Inside the prison, the shit’s going down. Glenn hits the endstage and starts choking on his own blood upstairs while the patients are turning into zombies on the floor below. There’s a mini zombie massacre downstairs while Lizzie leads Bagged Zombie away from Glenn. Hershel runs upstairs to help Glenn and stops to grab Caleb’s weapons. Unfortunately, Caleb is already a zombie so he takes a knife to the brain. Rest in peace, Doctor Caleb S. Hershel makes sure Lizzie and Another Little Boy are safe in their cell and then borrows Lizzie’s zombie-luring techniques to dispatch another walker away from the children’s view. He realizes the only way to save Glenn is to snag the intubation bag off of Bagged Zombie and is rescued by Maggie’s sharpshooting techniques since she busted her way into Cellblock A once she realized her father and her lover were in danger.
Hershel bags Glenn and tries to keep him alive. Rick and Carl sweep through the pile of dead, decaying zombies and make sure they’re all double-dead. It’s all going to be okay, because the antibiotics brigade finally arrives. Bob, who was once an army medic, helps Hershel administer the much-needed medicine and it looks like they’re turning a corner – Glenn makes it through the night and there haven’t been any other deaths. Hershel tries to read his bible but breaks down. When he recovers, he’s a super-optimistic bad-ass. No more sad souls. Everything’s going to be okay, even if Rick wants to be a farmer instead of telling Daryl about Carol. The former Sheriff even pauses to savor the taste of his freshly-grown beans with his son. All will be okay in Prisonville, after all, right? The worst is over. They have antibiotics and they’ll save all the sick people. They’ve been through hell but now they can get back to surviving. Easy-peesy lemon squeezy, right? Of course.

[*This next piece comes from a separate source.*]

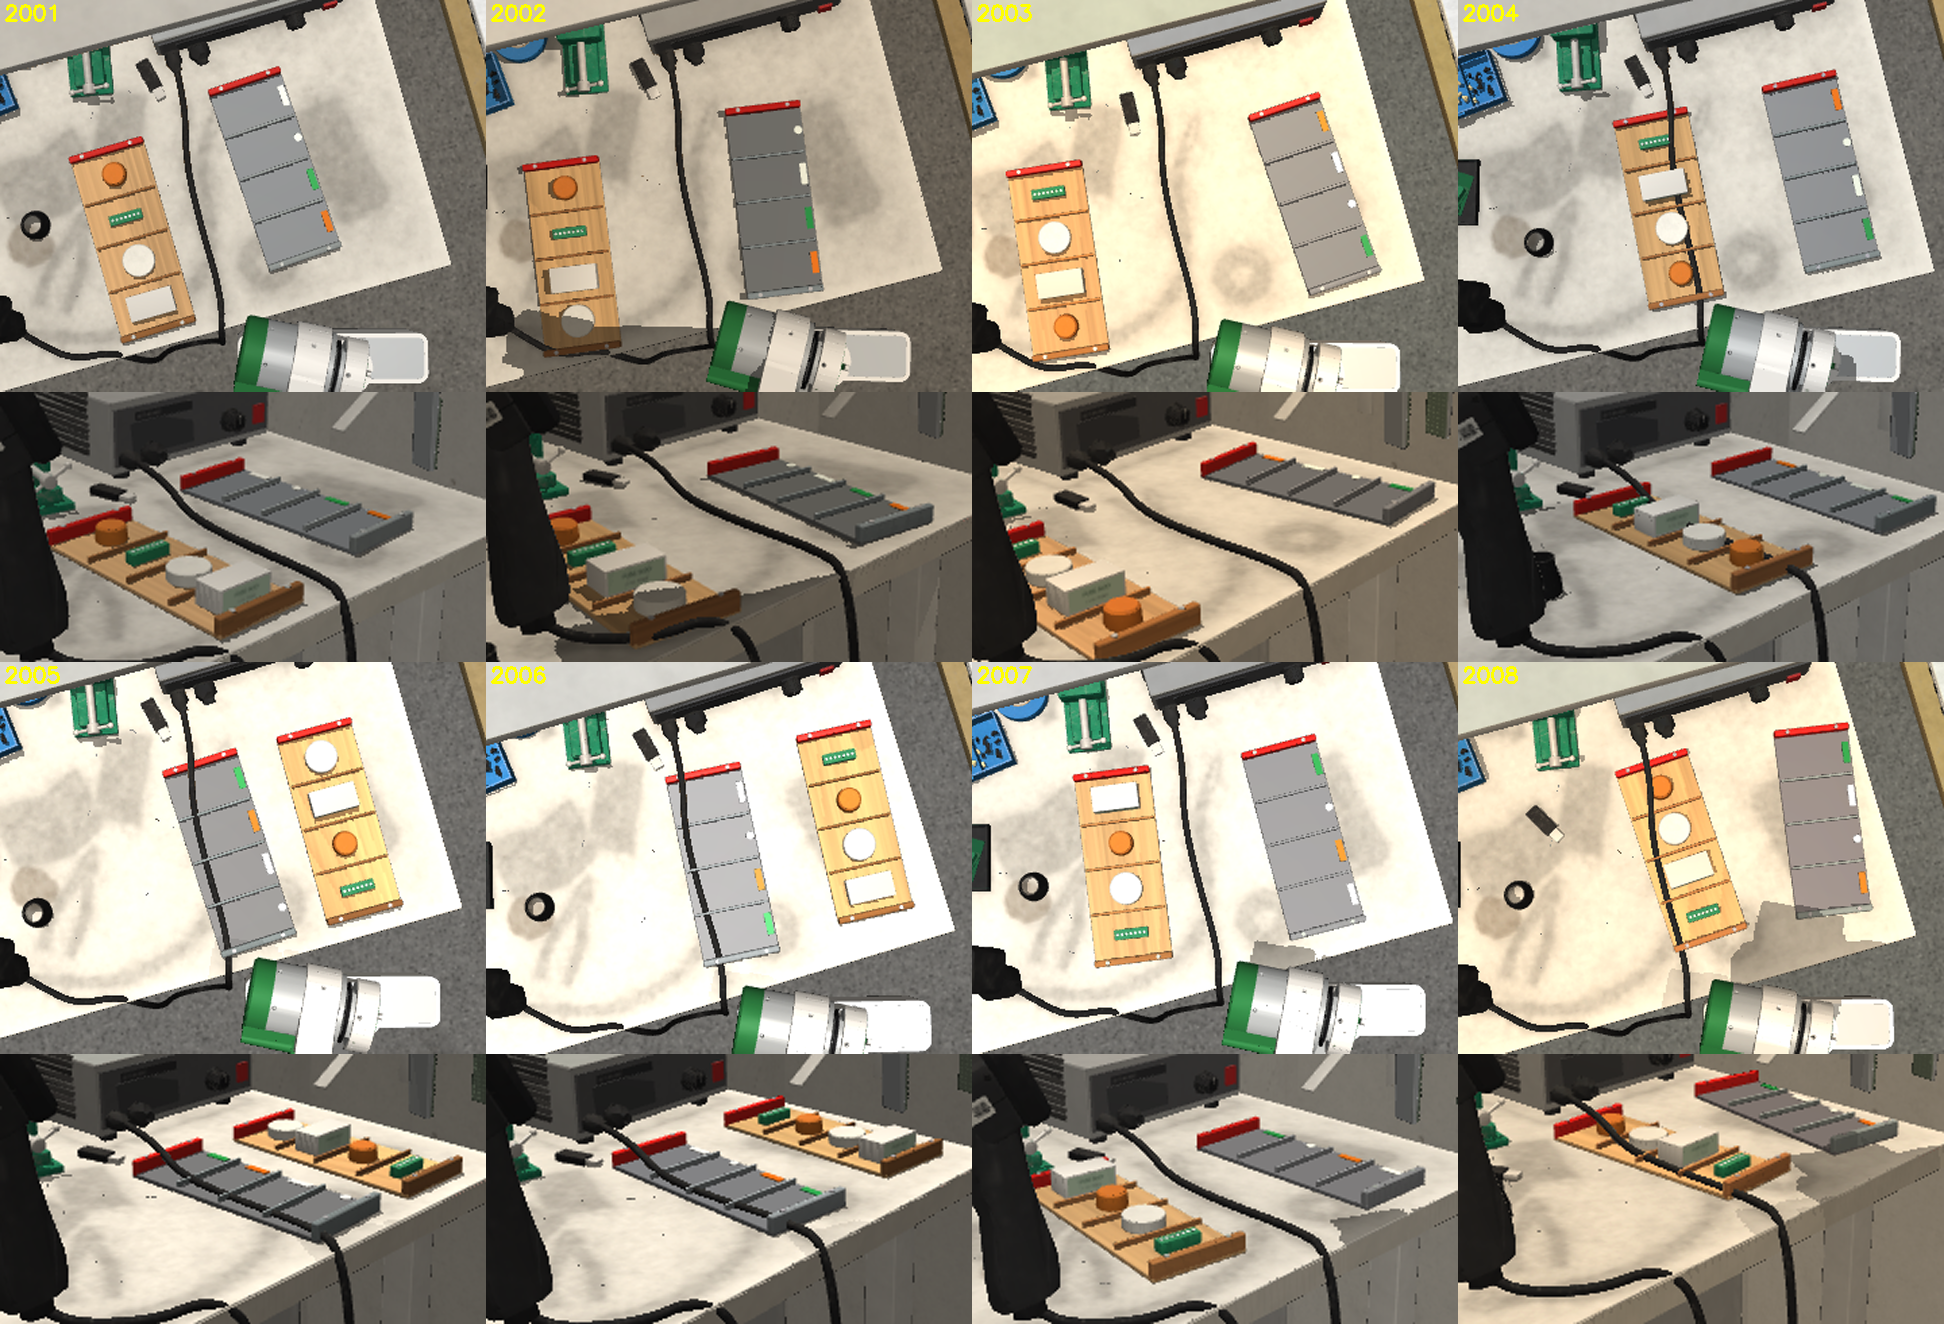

But wait! Someone’s spying on the prison from just outside the fence! The spy wears an eye-patch and the strong shoulders of a man we used to know! OH HOLY SHIT. The Governor is back. Just when Michonne decided to stop tracking him, that damn guy has returned to haunt the survivors. Go away, Governor! Go find another group of people to terrorize! Let them recover and read some trashy magazines for a little while at the very least!